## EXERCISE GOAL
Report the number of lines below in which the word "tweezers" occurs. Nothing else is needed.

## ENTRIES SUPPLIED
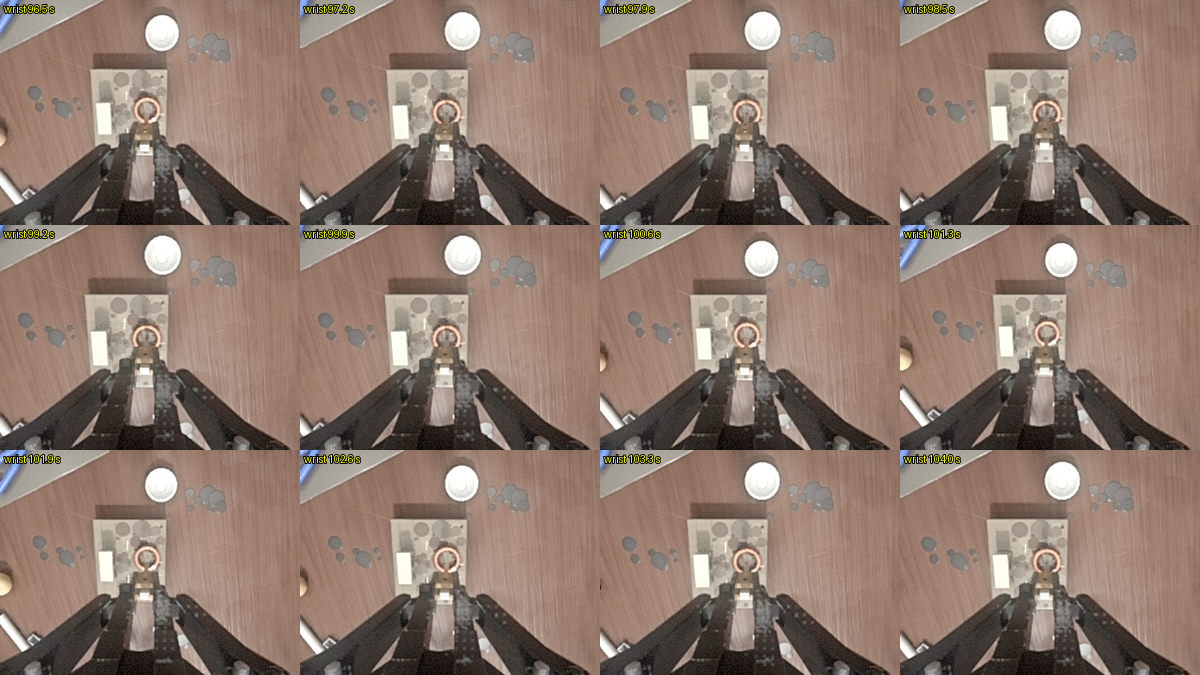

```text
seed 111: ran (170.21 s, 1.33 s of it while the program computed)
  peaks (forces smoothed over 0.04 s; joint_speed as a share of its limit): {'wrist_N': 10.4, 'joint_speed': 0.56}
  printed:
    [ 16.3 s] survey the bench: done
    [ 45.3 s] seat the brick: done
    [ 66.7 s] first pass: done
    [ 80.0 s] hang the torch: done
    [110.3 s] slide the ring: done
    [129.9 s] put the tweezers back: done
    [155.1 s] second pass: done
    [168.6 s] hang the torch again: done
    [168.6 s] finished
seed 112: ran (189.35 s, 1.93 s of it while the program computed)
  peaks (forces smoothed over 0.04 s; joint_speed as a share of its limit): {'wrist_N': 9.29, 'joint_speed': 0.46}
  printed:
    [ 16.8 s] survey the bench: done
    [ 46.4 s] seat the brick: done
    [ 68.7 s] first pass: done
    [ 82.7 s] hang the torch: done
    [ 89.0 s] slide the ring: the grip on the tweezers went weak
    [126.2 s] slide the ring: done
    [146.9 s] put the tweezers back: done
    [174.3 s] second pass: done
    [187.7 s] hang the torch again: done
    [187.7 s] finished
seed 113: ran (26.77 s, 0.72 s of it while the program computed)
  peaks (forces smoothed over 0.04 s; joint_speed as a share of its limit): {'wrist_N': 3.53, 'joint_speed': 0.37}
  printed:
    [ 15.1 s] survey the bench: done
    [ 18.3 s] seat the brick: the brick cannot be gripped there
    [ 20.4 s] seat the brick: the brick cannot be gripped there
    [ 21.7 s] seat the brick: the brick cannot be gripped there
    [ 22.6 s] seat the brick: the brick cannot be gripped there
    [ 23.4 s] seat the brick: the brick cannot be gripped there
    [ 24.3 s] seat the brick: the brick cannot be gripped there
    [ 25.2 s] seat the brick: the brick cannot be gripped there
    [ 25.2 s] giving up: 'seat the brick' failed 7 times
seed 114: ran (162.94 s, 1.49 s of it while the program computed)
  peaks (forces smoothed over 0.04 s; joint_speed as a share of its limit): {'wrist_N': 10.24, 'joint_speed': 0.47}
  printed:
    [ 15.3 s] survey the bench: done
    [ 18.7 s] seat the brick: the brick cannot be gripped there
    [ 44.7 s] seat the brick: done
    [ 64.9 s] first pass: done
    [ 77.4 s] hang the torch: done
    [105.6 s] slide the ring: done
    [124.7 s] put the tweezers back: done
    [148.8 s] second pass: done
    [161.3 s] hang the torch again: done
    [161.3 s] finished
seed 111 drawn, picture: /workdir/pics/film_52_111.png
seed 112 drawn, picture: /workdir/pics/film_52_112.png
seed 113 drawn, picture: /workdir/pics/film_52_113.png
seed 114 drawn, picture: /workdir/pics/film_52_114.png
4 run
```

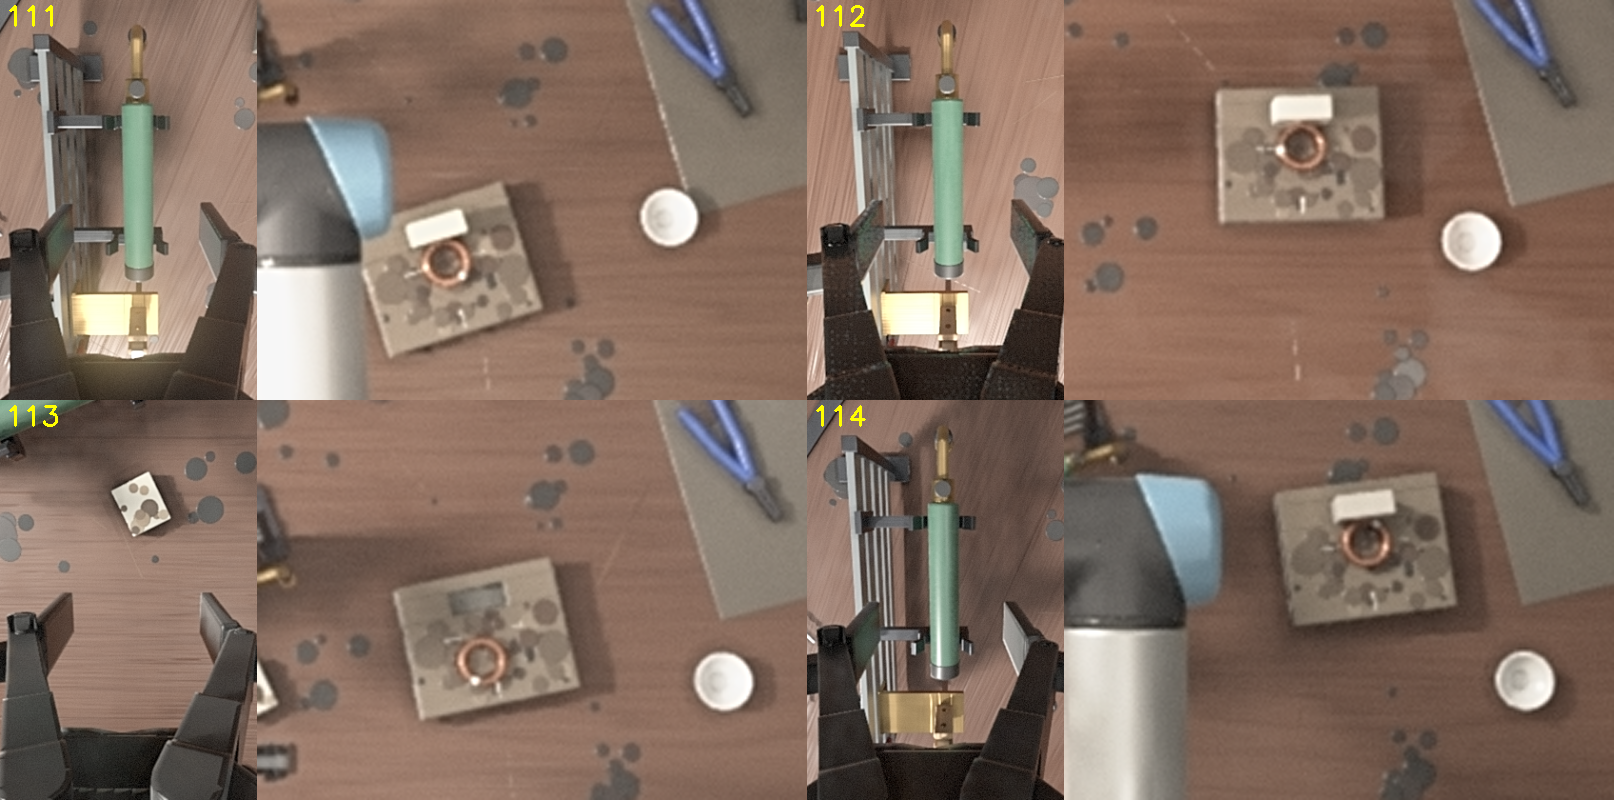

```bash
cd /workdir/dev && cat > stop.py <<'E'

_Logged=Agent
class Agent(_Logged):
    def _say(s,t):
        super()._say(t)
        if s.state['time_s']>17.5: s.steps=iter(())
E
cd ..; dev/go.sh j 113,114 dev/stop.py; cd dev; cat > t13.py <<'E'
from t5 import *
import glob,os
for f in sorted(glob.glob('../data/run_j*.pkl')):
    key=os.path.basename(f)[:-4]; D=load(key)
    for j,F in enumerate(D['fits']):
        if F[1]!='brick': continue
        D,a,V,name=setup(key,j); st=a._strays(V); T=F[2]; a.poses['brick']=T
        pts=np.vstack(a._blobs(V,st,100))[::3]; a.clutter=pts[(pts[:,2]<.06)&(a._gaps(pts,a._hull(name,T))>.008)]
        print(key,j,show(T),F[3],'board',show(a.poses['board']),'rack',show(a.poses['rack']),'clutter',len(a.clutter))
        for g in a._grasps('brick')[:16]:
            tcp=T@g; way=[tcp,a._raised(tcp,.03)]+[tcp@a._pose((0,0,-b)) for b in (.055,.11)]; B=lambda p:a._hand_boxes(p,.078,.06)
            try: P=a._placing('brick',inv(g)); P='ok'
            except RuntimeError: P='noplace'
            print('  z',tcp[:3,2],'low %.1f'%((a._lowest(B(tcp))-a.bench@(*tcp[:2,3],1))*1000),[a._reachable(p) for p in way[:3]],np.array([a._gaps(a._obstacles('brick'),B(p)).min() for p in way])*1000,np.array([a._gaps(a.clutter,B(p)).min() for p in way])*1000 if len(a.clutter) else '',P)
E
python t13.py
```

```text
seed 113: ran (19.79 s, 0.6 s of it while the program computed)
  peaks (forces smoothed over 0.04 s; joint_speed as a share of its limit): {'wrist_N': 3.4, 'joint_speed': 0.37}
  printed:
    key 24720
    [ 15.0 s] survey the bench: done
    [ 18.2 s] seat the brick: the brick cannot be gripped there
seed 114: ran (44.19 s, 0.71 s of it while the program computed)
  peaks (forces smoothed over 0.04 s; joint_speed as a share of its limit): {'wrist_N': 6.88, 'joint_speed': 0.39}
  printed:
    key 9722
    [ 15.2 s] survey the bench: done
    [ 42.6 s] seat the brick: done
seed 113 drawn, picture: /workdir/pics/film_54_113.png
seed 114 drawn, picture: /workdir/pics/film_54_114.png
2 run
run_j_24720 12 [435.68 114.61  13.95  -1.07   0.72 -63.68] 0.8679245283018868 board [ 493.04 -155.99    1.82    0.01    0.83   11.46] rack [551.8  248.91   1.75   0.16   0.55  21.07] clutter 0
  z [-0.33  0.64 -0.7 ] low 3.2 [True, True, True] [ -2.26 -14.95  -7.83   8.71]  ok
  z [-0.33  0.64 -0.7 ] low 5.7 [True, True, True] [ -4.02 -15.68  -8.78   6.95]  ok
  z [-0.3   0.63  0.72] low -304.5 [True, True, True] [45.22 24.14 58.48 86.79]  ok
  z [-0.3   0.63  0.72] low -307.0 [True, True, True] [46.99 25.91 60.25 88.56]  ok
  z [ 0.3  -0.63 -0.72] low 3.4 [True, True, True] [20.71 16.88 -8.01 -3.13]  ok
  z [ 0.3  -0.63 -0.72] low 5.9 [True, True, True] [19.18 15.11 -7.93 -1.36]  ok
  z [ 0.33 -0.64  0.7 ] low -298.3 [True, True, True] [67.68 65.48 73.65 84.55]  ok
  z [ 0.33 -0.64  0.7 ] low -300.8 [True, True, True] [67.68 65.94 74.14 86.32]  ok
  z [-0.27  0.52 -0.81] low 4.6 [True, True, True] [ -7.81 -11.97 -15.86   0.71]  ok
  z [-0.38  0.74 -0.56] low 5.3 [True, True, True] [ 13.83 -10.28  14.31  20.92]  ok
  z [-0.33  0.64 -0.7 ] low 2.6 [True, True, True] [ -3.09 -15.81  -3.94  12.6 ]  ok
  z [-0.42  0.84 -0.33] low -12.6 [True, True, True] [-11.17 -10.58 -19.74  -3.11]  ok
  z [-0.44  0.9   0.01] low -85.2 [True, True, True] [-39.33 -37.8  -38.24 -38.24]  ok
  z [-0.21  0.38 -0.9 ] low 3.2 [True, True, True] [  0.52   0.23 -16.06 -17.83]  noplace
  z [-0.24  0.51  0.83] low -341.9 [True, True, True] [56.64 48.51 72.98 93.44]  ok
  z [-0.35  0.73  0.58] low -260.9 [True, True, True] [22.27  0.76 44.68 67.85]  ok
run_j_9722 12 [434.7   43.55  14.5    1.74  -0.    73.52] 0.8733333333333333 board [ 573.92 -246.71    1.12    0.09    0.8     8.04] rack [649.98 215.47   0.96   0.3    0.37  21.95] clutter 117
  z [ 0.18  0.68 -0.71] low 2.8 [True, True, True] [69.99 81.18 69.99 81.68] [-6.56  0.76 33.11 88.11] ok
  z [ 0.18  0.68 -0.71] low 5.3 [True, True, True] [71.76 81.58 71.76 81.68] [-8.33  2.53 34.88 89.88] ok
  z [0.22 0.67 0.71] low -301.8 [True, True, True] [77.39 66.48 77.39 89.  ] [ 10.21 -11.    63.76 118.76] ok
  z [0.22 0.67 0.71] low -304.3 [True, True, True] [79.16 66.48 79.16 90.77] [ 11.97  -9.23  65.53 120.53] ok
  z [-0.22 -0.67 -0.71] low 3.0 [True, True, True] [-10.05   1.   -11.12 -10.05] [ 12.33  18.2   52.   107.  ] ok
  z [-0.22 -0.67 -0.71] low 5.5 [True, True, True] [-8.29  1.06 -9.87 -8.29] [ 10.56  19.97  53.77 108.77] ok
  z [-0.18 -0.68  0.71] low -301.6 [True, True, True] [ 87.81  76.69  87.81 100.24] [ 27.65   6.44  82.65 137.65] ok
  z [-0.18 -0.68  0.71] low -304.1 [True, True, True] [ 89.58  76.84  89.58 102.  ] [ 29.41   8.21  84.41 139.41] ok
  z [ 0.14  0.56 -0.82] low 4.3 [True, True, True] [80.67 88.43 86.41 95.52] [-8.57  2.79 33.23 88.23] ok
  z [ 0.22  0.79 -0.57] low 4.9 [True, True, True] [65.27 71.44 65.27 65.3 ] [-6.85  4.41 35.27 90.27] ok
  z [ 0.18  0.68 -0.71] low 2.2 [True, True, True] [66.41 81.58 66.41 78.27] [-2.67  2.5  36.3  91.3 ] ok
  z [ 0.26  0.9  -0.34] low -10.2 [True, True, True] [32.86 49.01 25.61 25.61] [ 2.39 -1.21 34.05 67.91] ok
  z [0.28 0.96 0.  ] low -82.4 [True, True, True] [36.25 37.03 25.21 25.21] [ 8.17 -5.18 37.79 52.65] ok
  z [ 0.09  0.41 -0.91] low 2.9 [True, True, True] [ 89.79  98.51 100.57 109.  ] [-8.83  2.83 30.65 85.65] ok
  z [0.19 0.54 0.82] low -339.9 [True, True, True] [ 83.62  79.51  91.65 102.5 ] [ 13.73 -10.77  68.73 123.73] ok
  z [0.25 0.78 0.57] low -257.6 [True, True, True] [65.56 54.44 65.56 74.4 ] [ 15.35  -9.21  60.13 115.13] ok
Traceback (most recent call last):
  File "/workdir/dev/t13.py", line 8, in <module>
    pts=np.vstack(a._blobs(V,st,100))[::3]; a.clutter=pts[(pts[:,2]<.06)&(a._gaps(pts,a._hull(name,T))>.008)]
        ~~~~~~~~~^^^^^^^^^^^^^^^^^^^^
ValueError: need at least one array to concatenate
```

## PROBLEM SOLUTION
4